None of whixch excuses a series that’s all basically a one-note joke about seeing humans as apes, and vice-versa, with all the satire you can wring out of it. I actually found Beneath the P{lanet of the Apes to be painful to watch when they tried to do this – the youthful “hippie” war protesting chimps against the war-mongering gorillas. I don’t mean that it looks painfully dated now. I mean that it looked painfully dated when it came out.
If you want a story about people being treated as if they were apes by a society of intelligent apes that have taken over from man, with gorillas as warriors, chimps as scientists, and orangutans as administrators, try to dig up a copy of L. Sprague de Camp and P. Schuyler Miller’s 1950 novel Genus Homo. At least he doesn’t require ridiculous space travel. And his apes don’t speak English.
That was my partner’s exact question. We saw the trailer on the weekend, and wondered just where the hell Caesar managed to come up with an army of peers. Up until then, the story seemed plausible. The story seemed to go… you have a lab full of apes, Caesar somehow gives them the same potion that made him intelligent, they escape and then a big fat caption that says “40 years later…” But no! No such caption. Instead the trailer makes it seem as if these top secret scientist have DOZENS of apes that form an army that rampages through a major American city. My partner turned to me and said: “We’re expected to believe that someone has that many apes in one place?” Even if they have some plot point that says “We have a test tube chimpanzee program” I can’t suspend my disbelief enough to think that one facility has that many apes, even if the apes raid every zoo and circus in town to recruit, and that a human army with machine guns, flamethrowers, and gas couldn’t contain them, brilliant strategists apes though they may be.

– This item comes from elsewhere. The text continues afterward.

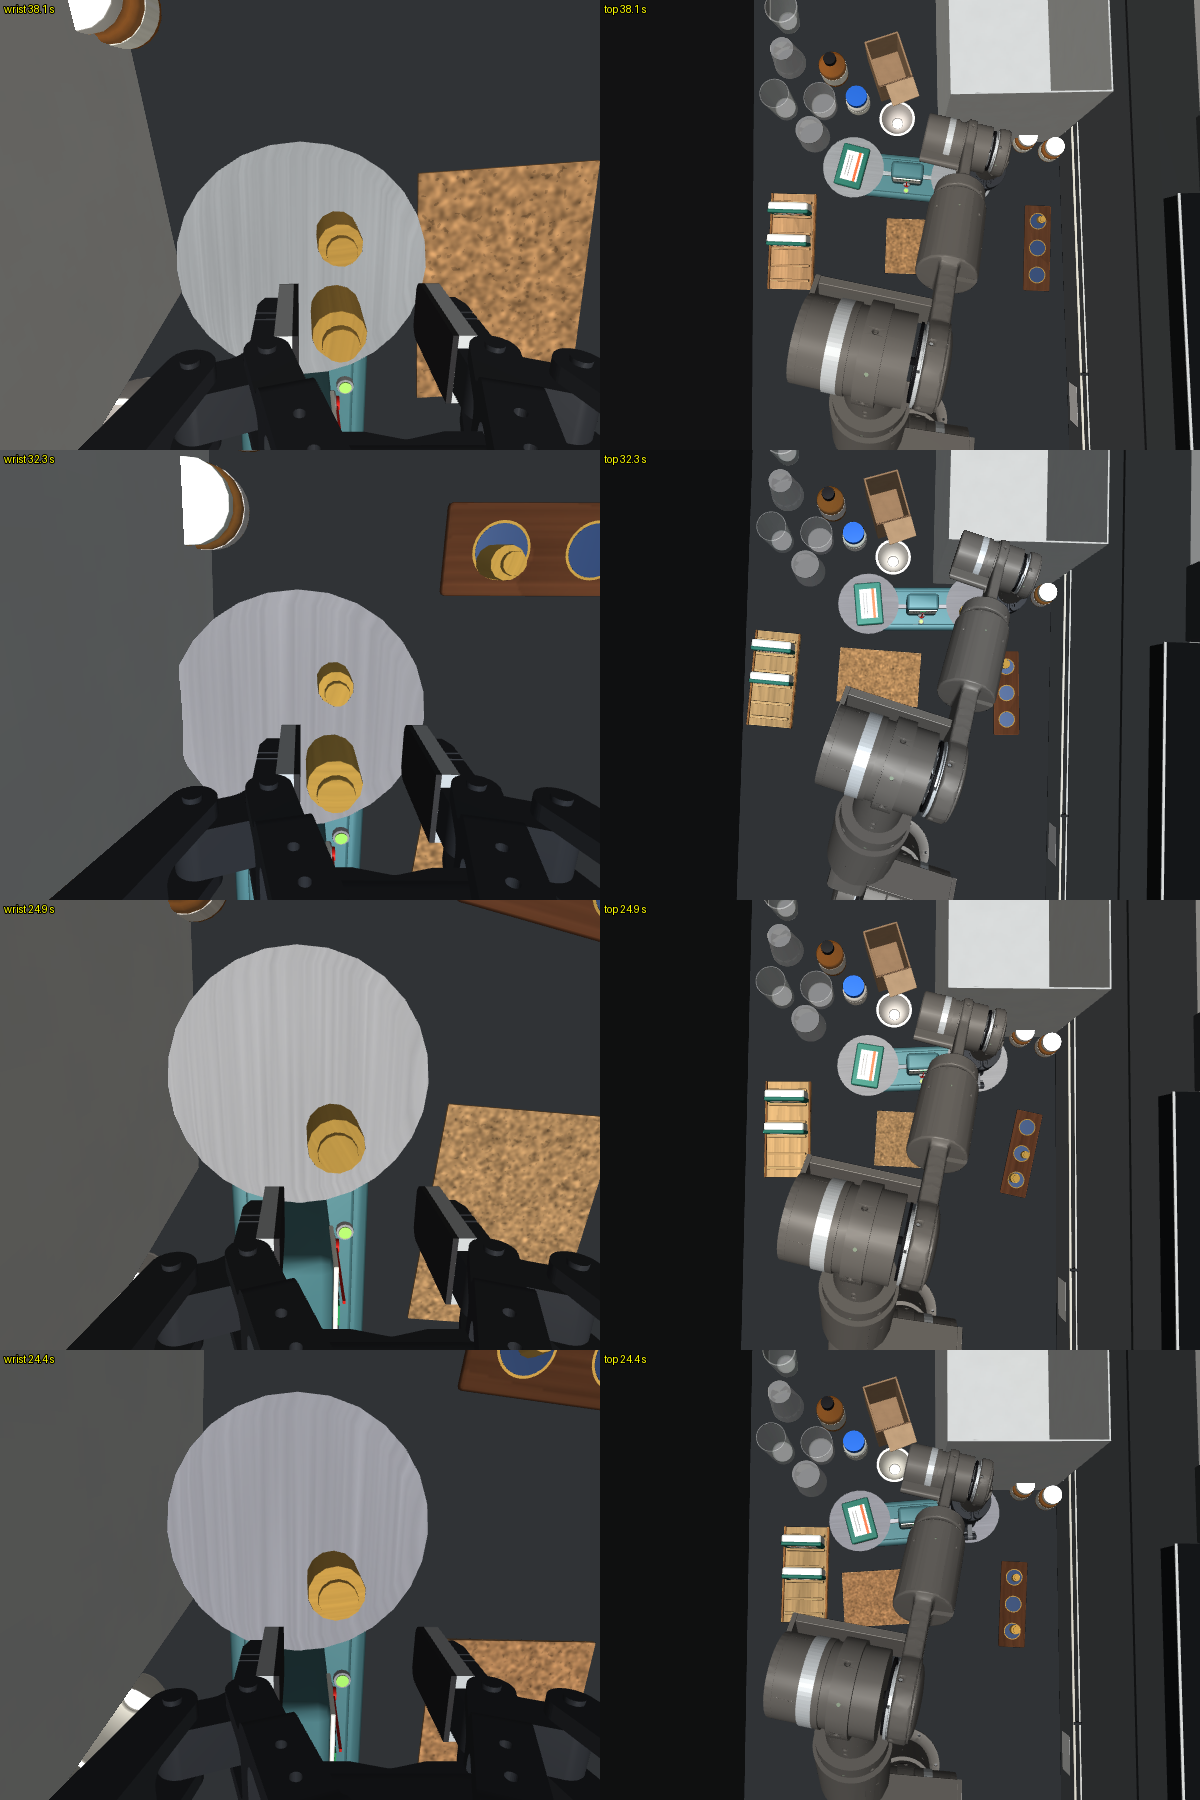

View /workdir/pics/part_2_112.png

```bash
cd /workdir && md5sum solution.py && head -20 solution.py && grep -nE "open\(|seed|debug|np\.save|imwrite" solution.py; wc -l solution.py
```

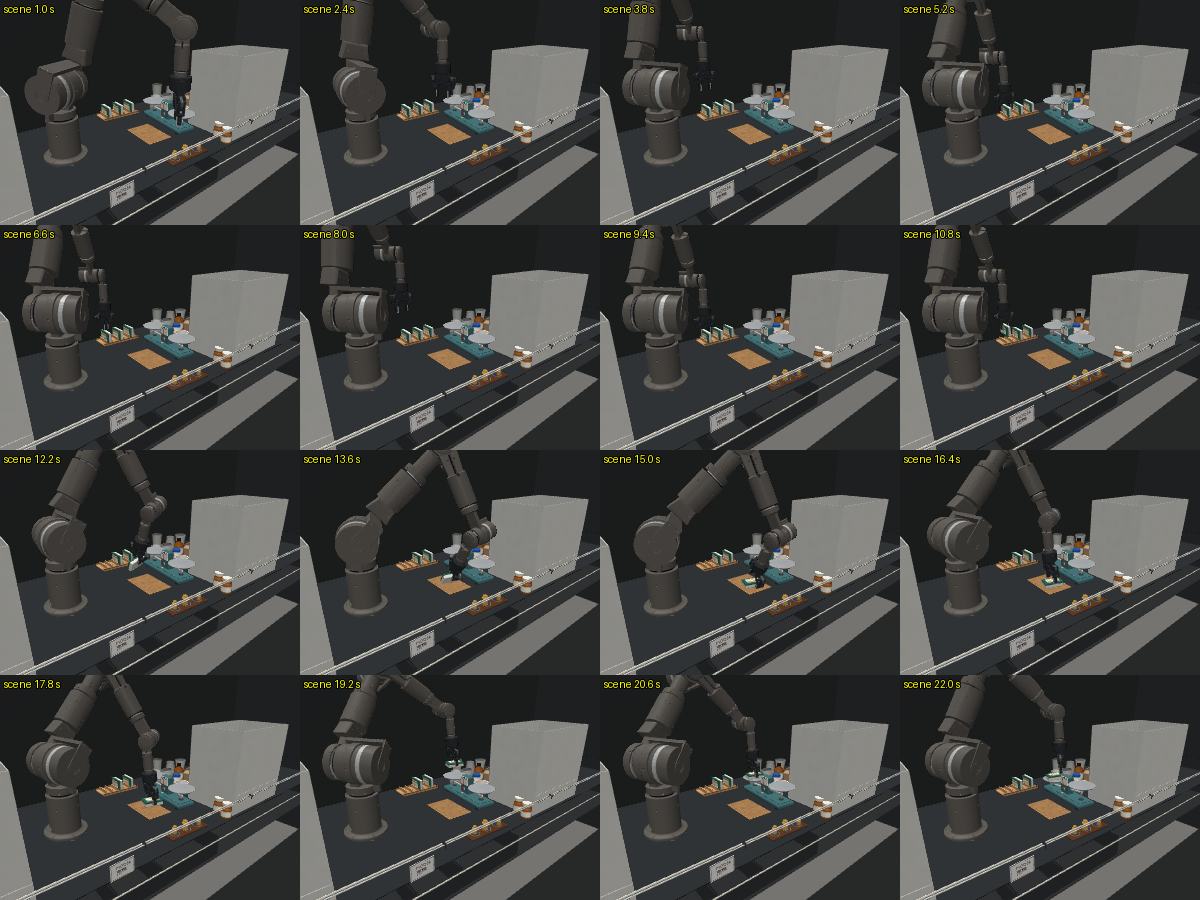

I’d honestly rather see a movie that spans a couple generations. That could be fascinating, it would be like seeing the post-apocalyptic world of the Terminator movies develop. They should have the first 30 minutes be about the creation and escape of Caesar, then skip ahead 20 years for the ape-human wars, then have the rest of the movie be about the foundation of the ape empire and the loss of humanity.
Edit: It will suck.
They gots helicopter-jumping ability, too.
I admit, the idea of an experimental human-intelligence-boosting experiment first tested on apes works better as a concept than the time-travelling mishmash of the original films, but even the New York City police should be able to put the rebellion down. I had a similar reaction to Jurassic Park (the novel more so than the book) whenever anyone expressed concern about dinosaurs getting to the mainland. Big deal - just announce that there are live dinosaurs in South America and they’ll be rapidly hunted back to extinction.
Jophiel:
Plot borrowed from the Powerpuff Girls movie.
Mojo Jojo: We have lived too long under Man’s thumb! The time has come to oppose that thumb!
Random Ape Extra: Mojo Jojo, you speak the truth. And in a way we’re fortunate to be oppressed by man, given only his thumb can be opposed. I mean, bats, racoons, we’d be even more screwed.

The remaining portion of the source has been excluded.